In the pilgrimage conducted by the shrine -- a common religious practice in which deities get to visit each other to strengthen fellowships-- the Holy Ruler Deity Guan was said to also enter marriage with a subordinate Mazu divided from the one enshrined in the Luerhmen Tienho Temple.

The shrine even had Mazu take on the married name "Guan" in its promotional materials, and placed red pom-poms on the chests of the deities inside the palanquin that carried them during the pilgrimage.

Luerhmen Tienho Temple staff initially blocked the pilgrimage, only acquiescing once Mazu and Guan agreed to shed their cherry garnitures.

In an interview with local media TVBS, temple chair Lin Yu-shan (林玉山) questioned whether the other party was trying to leverage the prestige of the Mazu temple, which was built in 1946.

While the marriage proposal was considered a private matter within the shrine, it should not have been given without a notice, Lin said, stressing that "even Mazu would be shocked."

Angry comments also spread widely online, with some expressing support for legal action, fearing that without it, "acts like vandalism or murder might be justified as the will of the heavens."

"Unblessed marriages are never happy," another commenter said.

Despite the furor, the Wuxuan Shrine initially held firm that the couple's betrothal was a blessed one.

"Any instructions from the deities do not require interference from online critics or consent from the public," it said on its Facebook page on June 9.

The shrine also urged the public to "maintain their own spiritual cultivation and avoid creating negative karma with their words."

However, the shrine closed the page and, on Wednesday apologized for "bringing unnecessary trouble to the Luerhmen Tienho Temple and causing social disturbances."

The shrine clarified in a statement that there was no "marriage" planned, and the wording of the "internal campaign" was leaked due to inadequate control, leading to misunderstandings and suspicions from the public.

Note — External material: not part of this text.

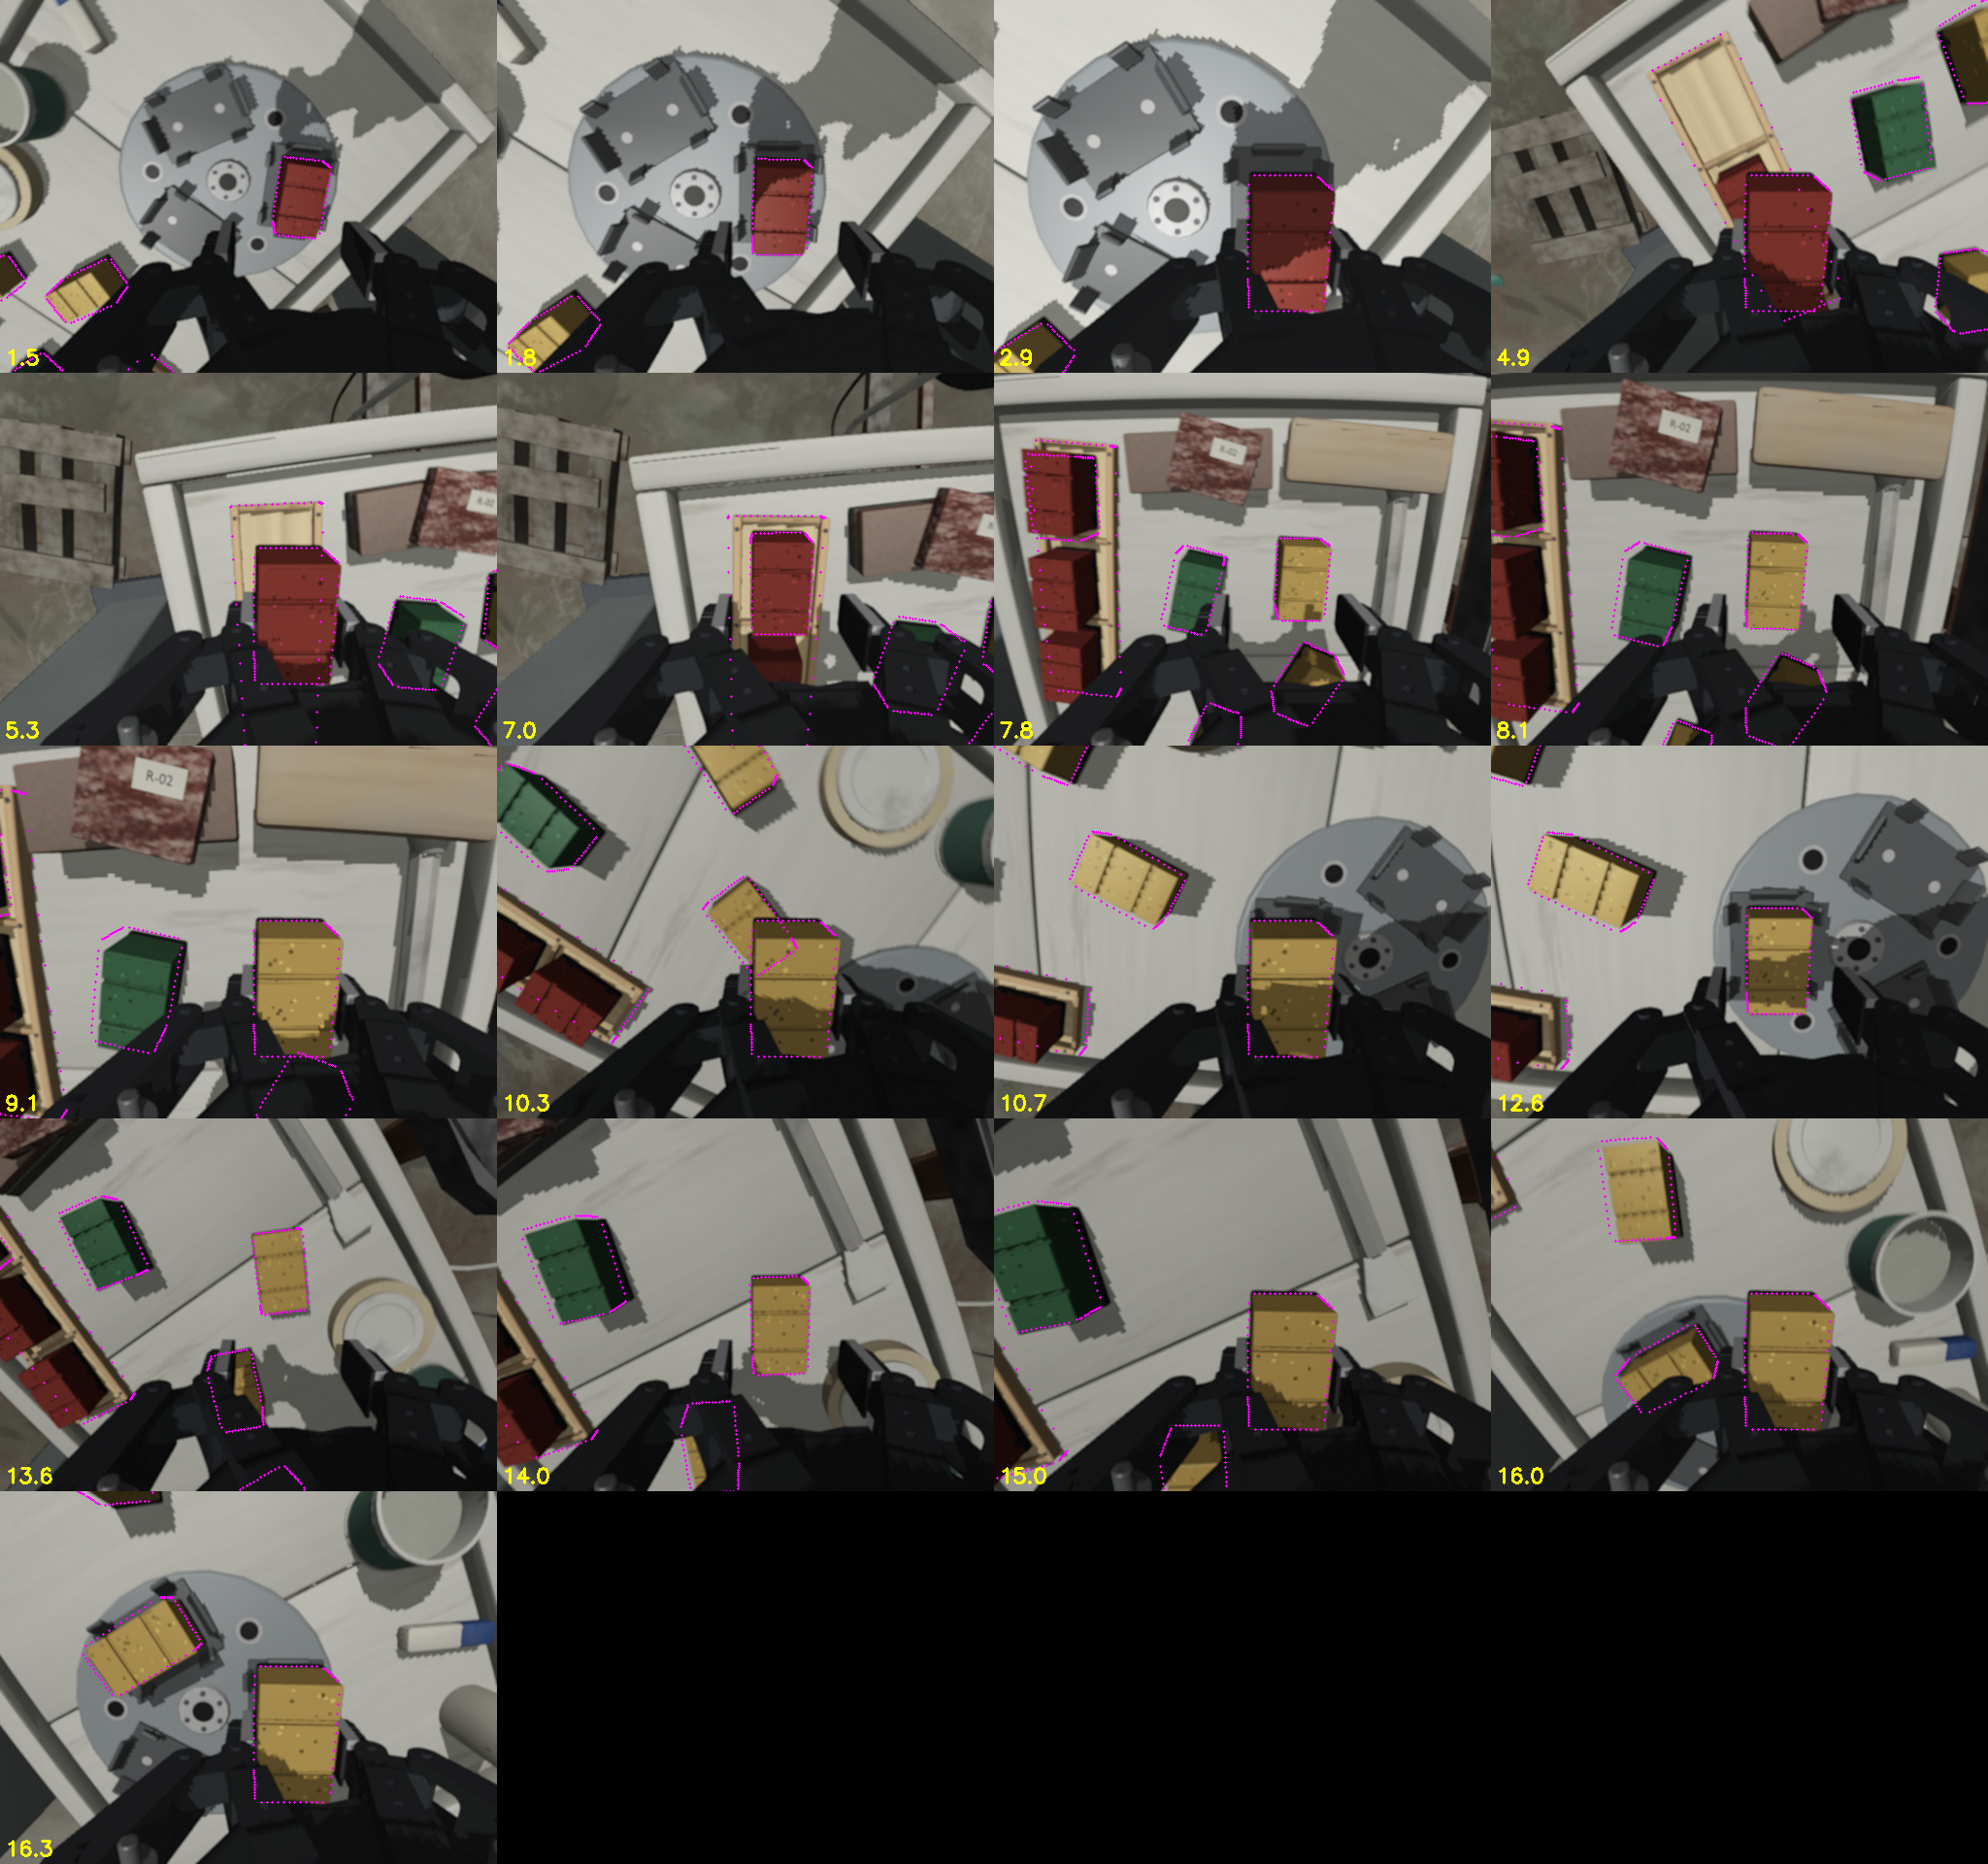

"If there are further malicious attacks or verbal abuse against our legitimate religious beliefs, we will gather evidence and take appropriate legal action to uphold our freedom of religious belief," it said.

Originating from southeastern China's Fujian province, Mazu was a Fujianese shamaness believed to have special powers in protecting fishermen and seafarers.

Over the centuries, the worshipping of Mazu spread through China's coastal regions and in overseas Chinese communities in Southeast Asia. Belief in Mazu was brought to Taiwan by early Chinese settlers and is still widely held.

In later years, she came to be regarded as a benevolent protector of all, not just fishermen and seafarers.

The Holy Ruler Deity Guan, meanwhile, was a deified general from the Three Kingdoms period.

He is remembered as one of the greatest military figures of Classical China, revered for his loyalty, righteousness and integrity.